John let go of his prey and started to speak. He wanted to explain, to justify his intervention, to teach them that child beating was unacceptable, but at his first words the crowd appeared to grow even angrier, so he decided to fall silent. The girl scrabbled about among their feet until she had collected the very last fruit before finding refuge in the arms of her aggressor. A fat man with a grey moustache and a grey suit began to speak in an animated tone as John disintegrated into mist and fled.
The drops of condensation slowly merged, swelling into 3D until they extricated themselves from the glass surface of the booth and formed the figure of John West. He found himself sitting on a white, plastic seat at one of the Meeting Points of a busy international transport hub, watching the purposeful trudge of travellers. The story went that if he stayed there long enough the whole world would pass through right before his eyes. But time was an element he did not yet control.

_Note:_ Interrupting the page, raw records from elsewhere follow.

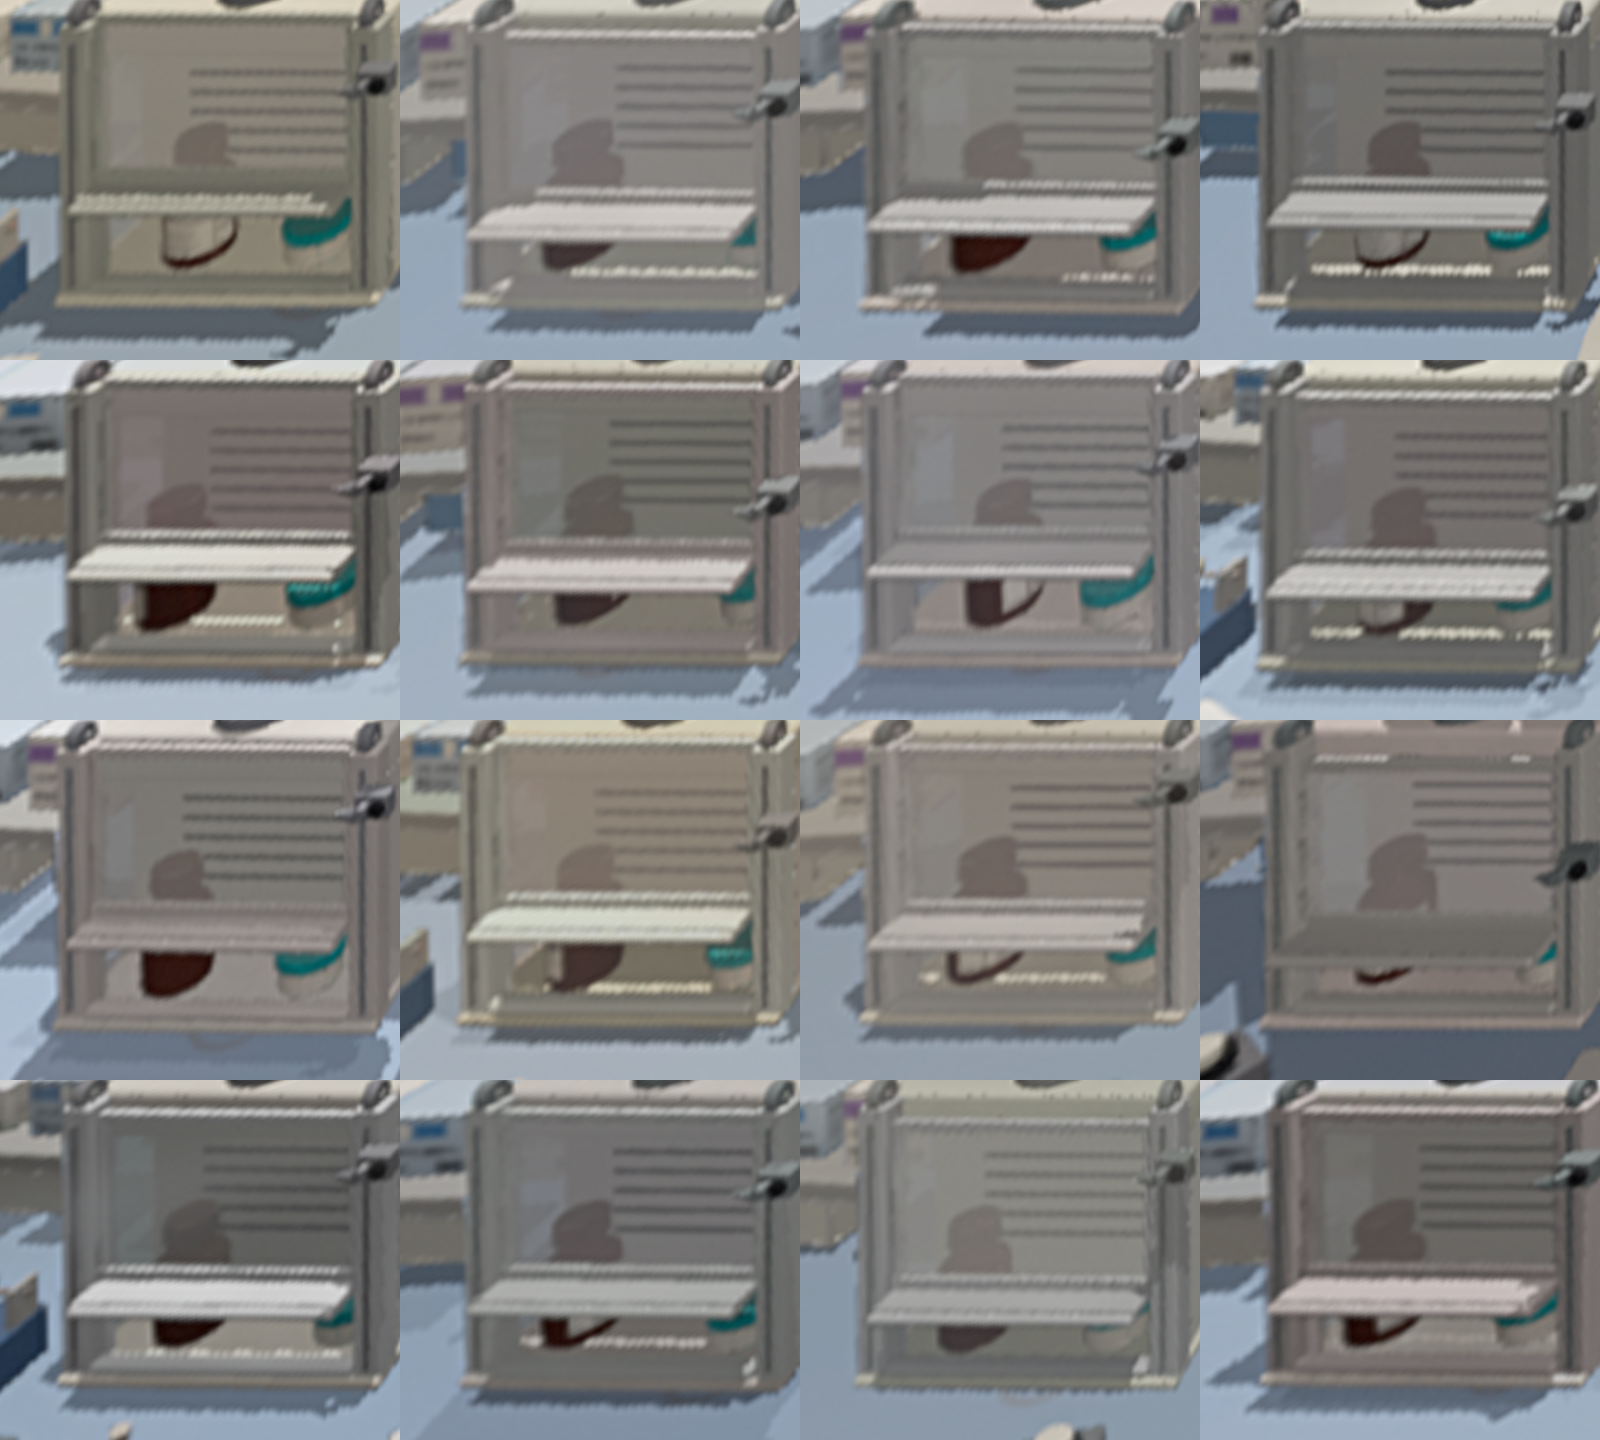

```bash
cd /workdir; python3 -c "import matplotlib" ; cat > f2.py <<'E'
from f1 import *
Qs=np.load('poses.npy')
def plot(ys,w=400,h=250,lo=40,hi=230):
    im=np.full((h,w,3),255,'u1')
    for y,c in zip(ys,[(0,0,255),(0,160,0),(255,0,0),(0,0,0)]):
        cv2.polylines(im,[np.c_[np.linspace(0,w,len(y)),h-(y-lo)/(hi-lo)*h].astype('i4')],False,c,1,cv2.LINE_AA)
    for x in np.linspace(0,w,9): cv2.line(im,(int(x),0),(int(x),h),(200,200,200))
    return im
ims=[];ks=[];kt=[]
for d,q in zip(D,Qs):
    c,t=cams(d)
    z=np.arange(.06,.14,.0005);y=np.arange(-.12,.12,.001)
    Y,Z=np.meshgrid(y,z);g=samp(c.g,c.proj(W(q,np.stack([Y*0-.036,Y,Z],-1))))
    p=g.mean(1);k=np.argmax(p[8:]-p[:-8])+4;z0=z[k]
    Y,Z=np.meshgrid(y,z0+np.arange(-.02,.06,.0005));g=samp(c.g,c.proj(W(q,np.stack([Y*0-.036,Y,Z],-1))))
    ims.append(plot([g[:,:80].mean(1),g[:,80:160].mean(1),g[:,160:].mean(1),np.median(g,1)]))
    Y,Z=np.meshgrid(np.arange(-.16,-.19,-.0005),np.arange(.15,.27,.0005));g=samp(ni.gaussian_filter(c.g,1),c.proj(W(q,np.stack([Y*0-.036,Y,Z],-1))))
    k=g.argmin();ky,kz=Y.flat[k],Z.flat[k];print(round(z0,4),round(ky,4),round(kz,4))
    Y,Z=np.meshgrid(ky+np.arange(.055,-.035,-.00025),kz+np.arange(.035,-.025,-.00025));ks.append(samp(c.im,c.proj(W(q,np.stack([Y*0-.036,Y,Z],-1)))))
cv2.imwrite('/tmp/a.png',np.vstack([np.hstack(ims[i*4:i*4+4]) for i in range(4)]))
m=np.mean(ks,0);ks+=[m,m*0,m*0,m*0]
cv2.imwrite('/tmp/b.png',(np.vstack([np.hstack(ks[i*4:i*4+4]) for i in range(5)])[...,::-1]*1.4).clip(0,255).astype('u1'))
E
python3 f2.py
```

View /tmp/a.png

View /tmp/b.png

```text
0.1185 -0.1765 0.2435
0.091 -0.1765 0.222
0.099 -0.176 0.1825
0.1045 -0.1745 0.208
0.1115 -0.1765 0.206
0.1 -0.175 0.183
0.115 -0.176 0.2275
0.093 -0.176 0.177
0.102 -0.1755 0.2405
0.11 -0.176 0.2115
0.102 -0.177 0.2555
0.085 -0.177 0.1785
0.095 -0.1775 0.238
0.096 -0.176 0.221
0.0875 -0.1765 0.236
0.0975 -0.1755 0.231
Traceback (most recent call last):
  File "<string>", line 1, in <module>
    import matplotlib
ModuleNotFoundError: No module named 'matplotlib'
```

He was unsure what to do next. He could visit any corner of the world in an instant, but nowhere particularly appealed to him. Wherever he decided to go he would be met by barriers of flawed, imperfect glass, and try as he might he would not be able to see clearly through its tainted opacity. Perhaps it was time to head for home.
He crept back into his neighbourhood under the cover of darkness, back to himself and his solitary meditation, far too tired to notice how, just streets away from his own door, a terrified daughter made out through her tears the menacing figure of her drunken father, while mother, lost in a trance of incomprehension, stared out the window at the rain which fell, silently, continuously.